Martin se apaixona por Fé, mas é um narrador não confiável. O fato de só sabermos o que ele nos conta sobre a pesquisadora serve de lembrete da assimetria de poder entre quem narra e quem é retratada pelo outro.

“Fé Disfarçada” tem apenas um capítulo narrado pela protagonista: a memória de sua primeira relação sexual, iniciada com tesão e curiosidade, mas que termina num estupro. O episódio mescla excitação, medo e o prazer apesar da agressão.

A experiência dialoga com os arquivos da pesquisa da personagem, deixando a pergunta: seria possível para qualquer mulher ter uma vida sexual sem contato com a violência?

É possível ler o relato de Martin como ironia, uma vez que o narrador foi criado por uma autora negra. O personagem pode representar um branco bem-intencionado, imerso em fantasias, que se supõe capaz de libertar uma mulher negra de traumas passados.

A maior evidência do quanto Martin é risível é seu vocabulário formal e pouco excitante para se referir ao sexo. “Ao fundo de suas pernas, um púbis largo e negro se entreabre. Os lábios tremem como as asas de uma borboleta, rosados, enquanto Fé se acomoda sobre o divã, que enterra ainda mais os ferros do traje dentro de sua carne. Mordo minha língua. Quero comer essa carne. Abeberar. Enterro meu rosto entre coxas de Fé. Lambo e mordo até me faltar o ar.”

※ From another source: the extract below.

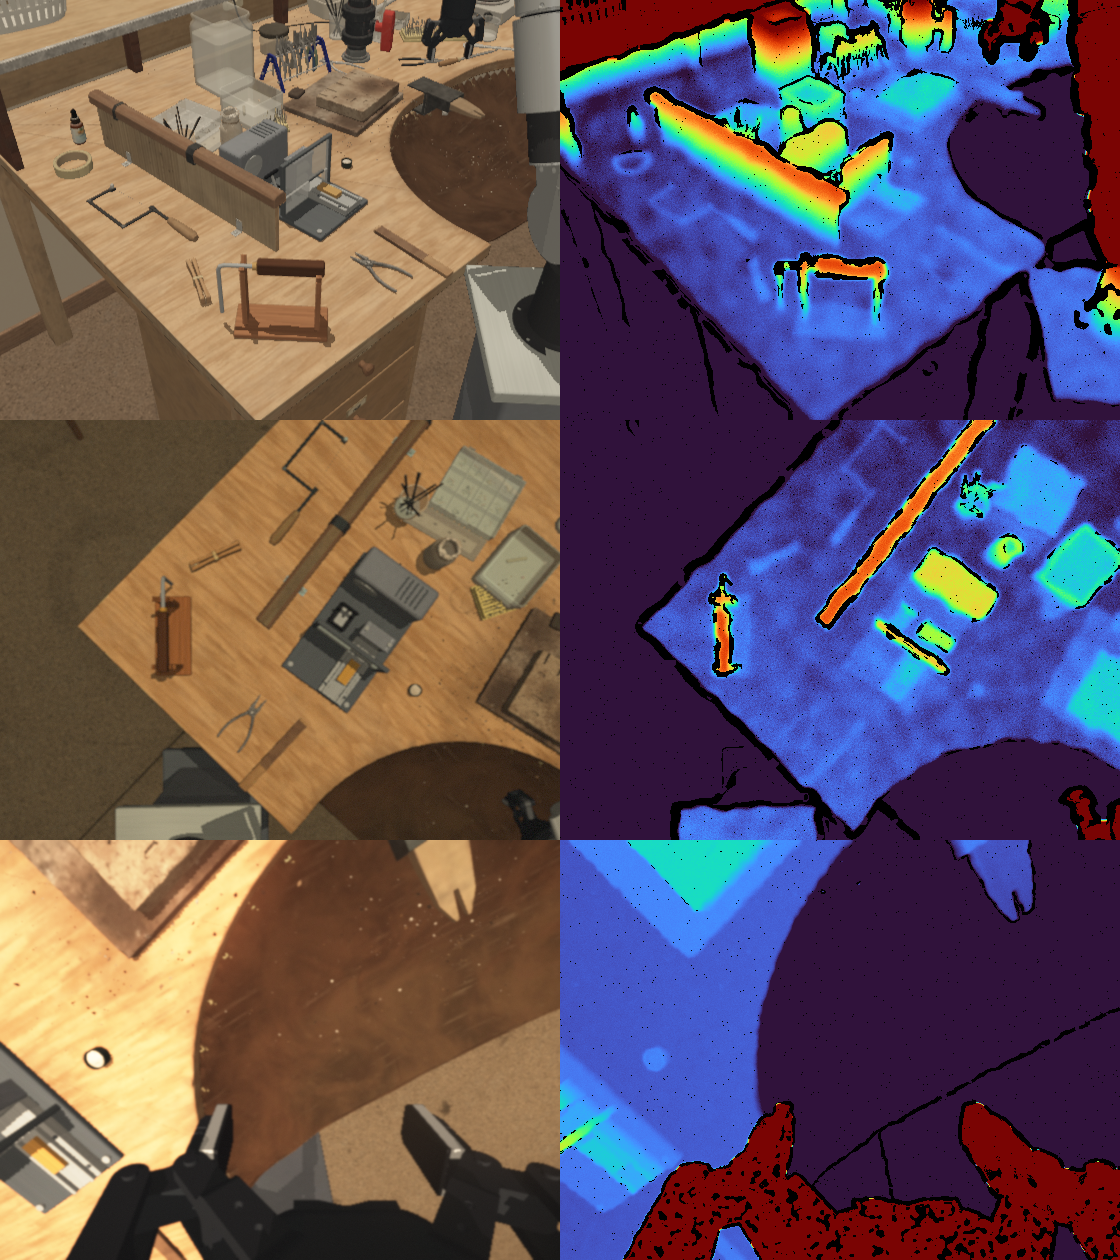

O livro parece ambicioso por abordar os traumas históricos coletivos da escravidão e as possibilidades de mulheres negras vivenciarem, hoje, o prazer de forma saudável —tendo seus desejos e limites respeitados, embora persista um imaginário racista de sensualidade e desejo insaciáveis.

Mas a obra se limita a refletir como o presente repete o passado —ainda que protagonista alcance independência financeira e capital intelectual. Isso porque, quando Fé narra sua história, de todas as experiências que poderiam ser destacadas para dar nuances à personagem, a escolha da autora é por um estupro.

É fato que um romance não precisa responder a temas tão complexos, nem é esse o papel da literatura. Se “Fé Disfarçada” é um livro provocador, ele se torna cansativo com a repetição de cenas violentas e descrições constrangedoras de encontros sexuais.

O romance estimula a imaginar os não-ditos e também a desejar outras histórias, em que mulheres negras podem gozar sem ter seu sangue derramado.